Could Multiple Sclerosis Begin in the Gut?

“Research reveals striking differences in the gut microbiomes of people with newly diagnosed MS and healthy control subjects.”

Multiple sclerosis (MS) is widely considered a brain-centered disease, but a new study by a team of investigators from Yale University suggests that the underlying disease process may be connected to the gut microbiome. Published in Neurology: Neuroimmunology & Neuroinflammation, this research reveals striking differences in the gut microbiomes of people with newly diagnosed MS compared to non-affected controls, pointing to a disruption in how their immune system interacts with gut bacteria.

The researchers studied how the immune system’s regulation of gut bacteria differs in people recently diagnosed with MS. The study included 43 newly diagnosed MS patients who had not yet begun treatment, and 42 age- and sex-matched healthy controls. Stool and blood samples were collected from all participants. A subset of 19 MS patients also provided samples six months after starting B-cell depletion therapy (a common MS treatment).
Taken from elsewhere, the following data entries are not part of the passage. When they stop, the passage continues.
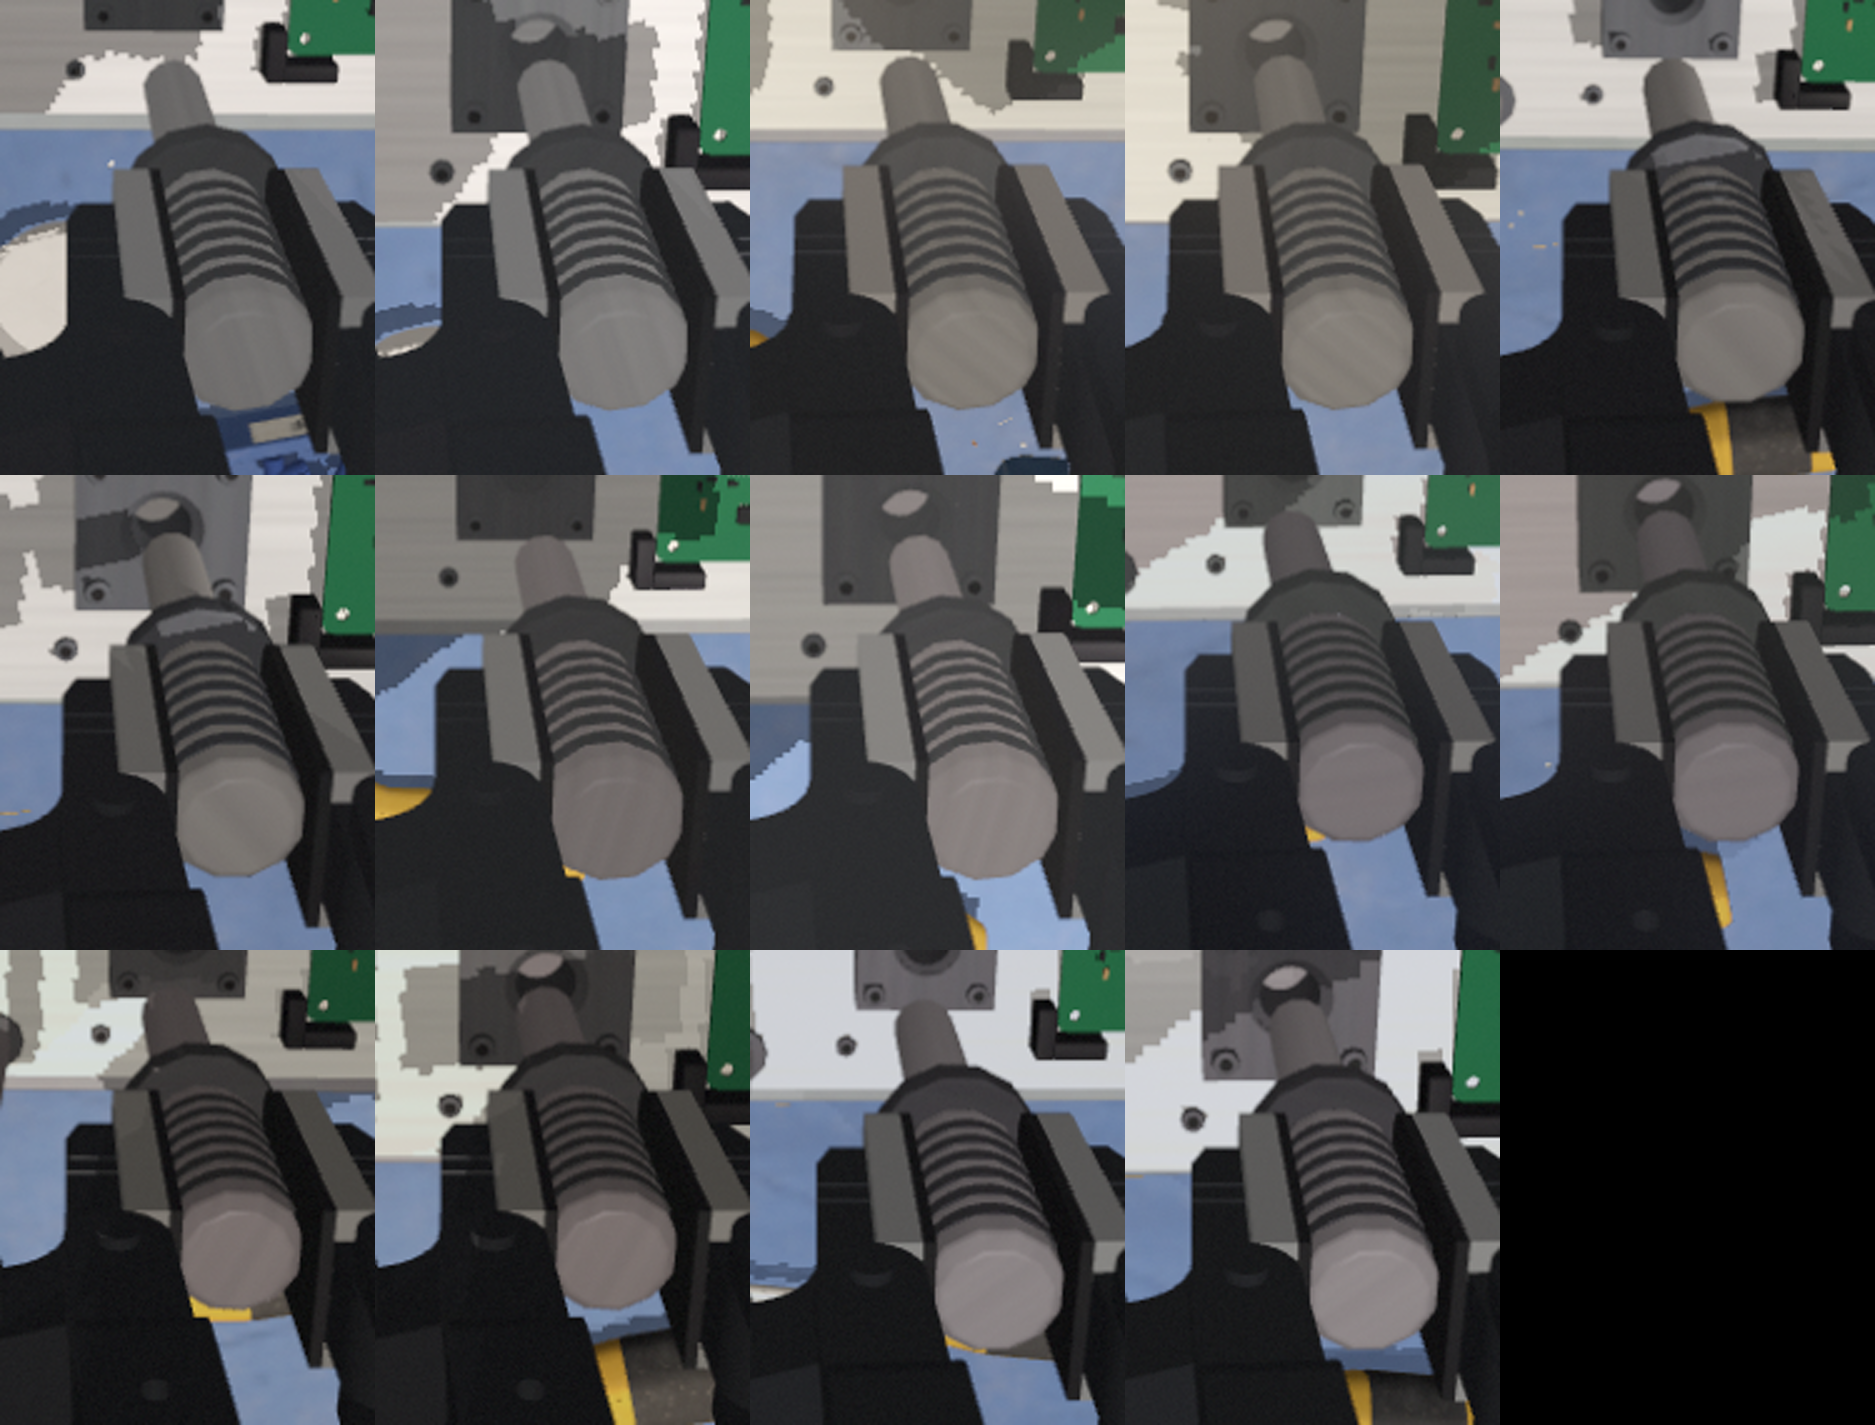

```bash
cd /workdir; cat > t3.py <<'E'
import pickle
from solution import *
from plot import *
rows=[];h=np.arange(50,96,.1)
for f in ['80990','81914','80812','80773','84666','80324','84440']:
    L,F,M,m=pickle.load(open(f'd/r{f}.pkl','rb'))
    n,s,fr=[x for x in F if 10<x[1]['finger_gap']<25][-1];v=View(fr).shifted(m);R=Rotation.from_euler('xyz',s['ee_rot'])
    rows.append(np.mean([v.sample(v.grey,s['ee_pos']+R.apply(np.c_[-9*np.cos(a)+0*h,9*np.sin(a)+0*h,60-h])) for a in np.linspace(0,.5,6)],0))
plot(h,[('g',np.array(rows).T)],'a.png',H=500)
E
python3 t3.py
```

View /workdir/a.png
“Reduced IgA coating of gut microbes suggests a disruption in the normal communication between the gut and the immune system.”

MS patients differed from healthy controls in two diversity measures, and had significantly fewer bacteria coated with immunoglobulin A (IgA). IgA is an antibody secreted by intestinal cells that helps maintain immune balance by selectively binding to specific bacteria. This coating not only tags bacteria for immune regulation, but also limits their ability to move across the intestinal barrier and modulates their behavior. Typically, IgA helps the immune system tolerate beneficial microbes and identify those that might trigger inflammation. A drop in IgA-bound bacteria, as seen in MS patients, suggests a breakdown in this communication system that may allow inflammatory microbes to persist.

Compared to healthy individuals, MS patients had significant differences in which bacterial strains were present. Faecalibacterium prausnitzii, a bacterium with well-known anti-inflammatory effects, was less prevalent in MS patients. At the same time, Monoglobus pectinilyticus was found to have increased relative abundance and prevalence in patients with untreated MS compared to healthy controls. According to the authors, this was a novel finding not reported in previous MS microbiome studies and the functional implications of this increase remain unclear.

What makes this finding even more compelling is the fact that Faecalibacterium prausnitzii produces short chain fatty acids (SCFAs) like butyrate, compounds that are essential for maintaining the gut lining and attenuating immune responses in the gut and the nervous system. A reduced prevalence of this microorganism could therefore lead to increased intestinal permeability (often referred to as “leaky gut”) and systemic inflammation, both of which are being considered as contributors to autoimmune diseases like MS.

“After six months of B-cell–depleting therapy, some gut microbiome features in MS patients began to reflect those of healthy controls.”

After six months of B-cell–depleting therapy, some gut microbiome features detected in MS patients began to reflect those of healthy controls. The immune system also showed more typical IgA-coating patterns for certain bacteria, including Akkermansia muciniphila, a microbe playing a key role in the regulation of the intestinal mucus layer, which has been implicated in MS development. These findings suggest that immune-targeted therapy may help restore balance in the gut-immune connection.

The results also raise intriguing possibilities for future MS treatments. If immune regulation can partly restore gut-immune homeostasis, could gut-targeted interventions, such as specific diets, probiotics, or prebiotics, be used alongside standard therapies to improve outcomes? While this remains hypothetical, the study opens the door for exploring gut microbiome-targeted therapies as a potential adjunct therapy in MS care.

While the study was observational and cannot prove causation, it highlights a potential role for the gut microbiome immune system interactions in the early stages of MS. If confirmed, the gut microbiome could one day serve as a biomarker for diagnosis and prediction of treatment response.

“The gut isn’t just a digestive organ, it’s a central player in immune and brain health.”

This study affirms a core belief of Dr. Mayer’s work: the gut isn’t just a digestive organ, it’s a central player in metabolic, immune and brain health. For MS and other autoimmune disorders, understanding the gut microbiome’s role in pathophysiology may help to change the course of treatment, prediction and prevention.